NME Reviews

State Of EXIT festival : Serbia Novi Sad

The world's weirdest festival....

OK, quick history lesson. After two decades of having racist human rights abuser Slobodan Milosevic in charge, the youth of Serbia decided they had had enough. When they couldn't get him out via elections, they decided to do it the only other way they knew - by holding a massive party to force him out through the power of love, peace and dancing.


The first State Of EXIT festival, held in 2000, culminated in a 100-day peaceful protest to have the infamous tyrant removed, and by the following year it had succeeded. Now in its fourth summer of love and 96 days shorter, EXIT stands as a Serbian symbol of troubles past, triumph over evil and, well, getting fucked up and not sleeping for four days.

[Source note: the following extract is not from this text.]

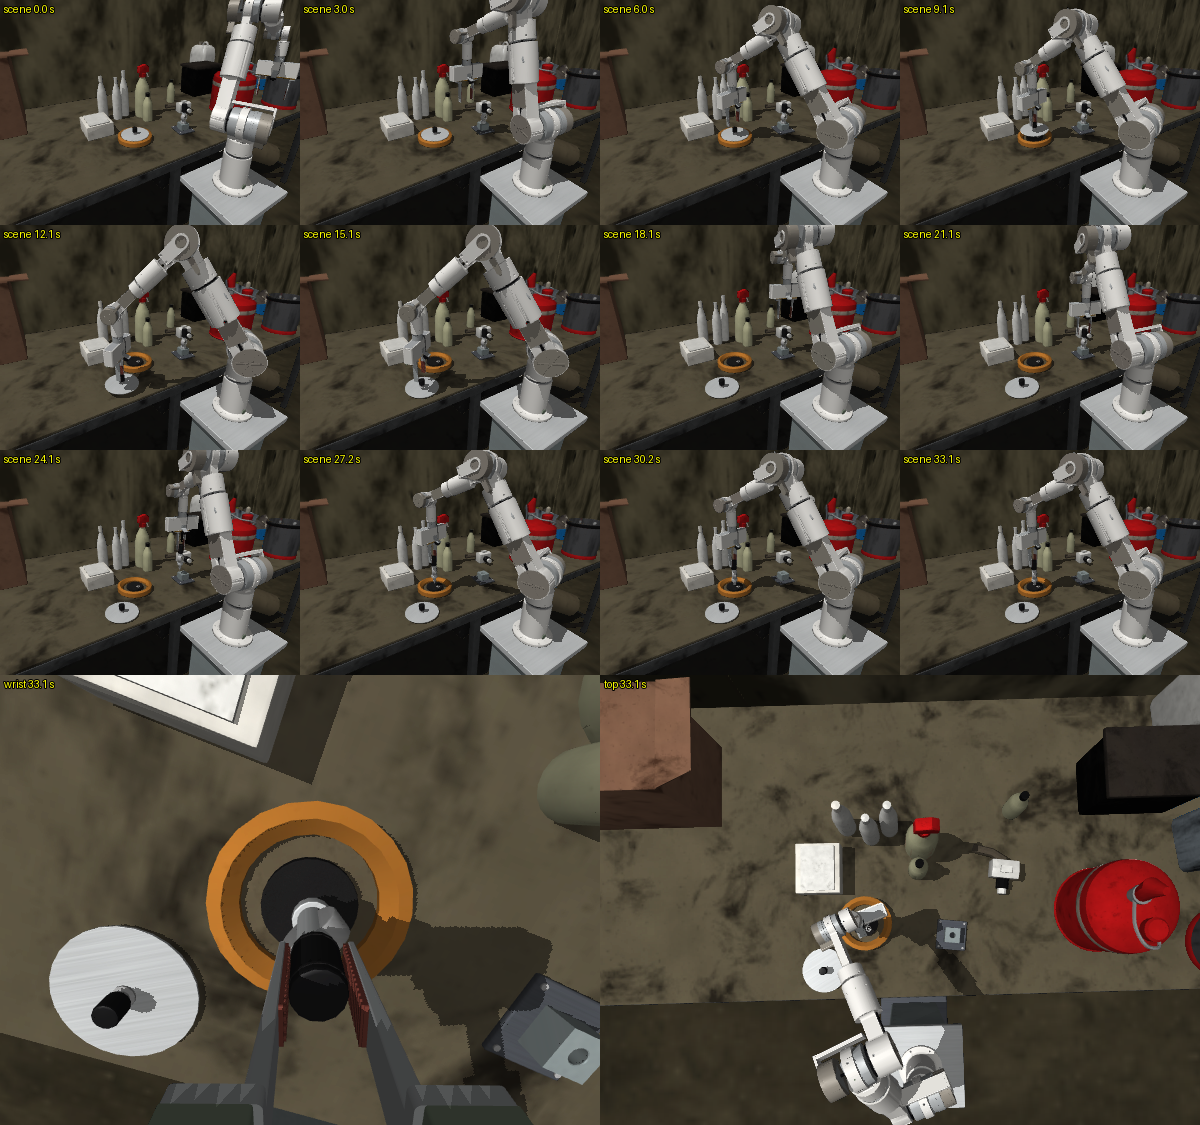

Held in an island fortress in the city of Novi Sad and separated from the mainland by the Danube, the festival runs from 4pm-8am daily, boasts 13 stages, 400 acts and costs the equivalent of £40. Over on the Afro Cuban Latino Stage we find a man giving free salsa lessons, while on the Balkan Fusion stage the highlight of the weekend has to be local ska band Lost Propelleros' cover of EMF's 'Unbelievable'. Unbelievably, though, the biggest draw of the weekend isn't this retread of late-'80s indie dance hits, but the main stage on Sunday where Peaches, Kings Of Leon and are expected. Except, of course, the Kings cancel at the last minute, with drummer Nathan's "strained thumb" officially the most pathetic excuse we've ever heard.


Their replacements are Serbia's Partibrejkers - an ageing four-piece specialising in '80s drivetime classics. Then, in a slight change of gear, Peaches comes onstage, strips to her underwear and hollers Electric Six's 'Gay Bar' in its entirety. Aided by her two hermaphrodite (well, ladies with beards and strap-ons) dominatrixes, she slicks her way through a dozen outfits, a variety of spectacularly-shaped guitars and songs about bumming.
Luckily, the only man in the world dirty enough to follow her is waiting backstage. With a reformed line-up of The Stooges, Iggy Pop is greeted like a deity. As they pound through the guttural sleaze of '1969' and 'I Wanna Be Your Dog', paying maniacs swing suicidally from the uppermost branches of nearby trees to get a better view. 'No Fun' starts a stage invasion that sees a hundred fans ripping off their shirts and pogoing alongside the sworn high-punk hater of all this hippy love shit. But then, as the Serbs have already proved, at EXIT anything's possible.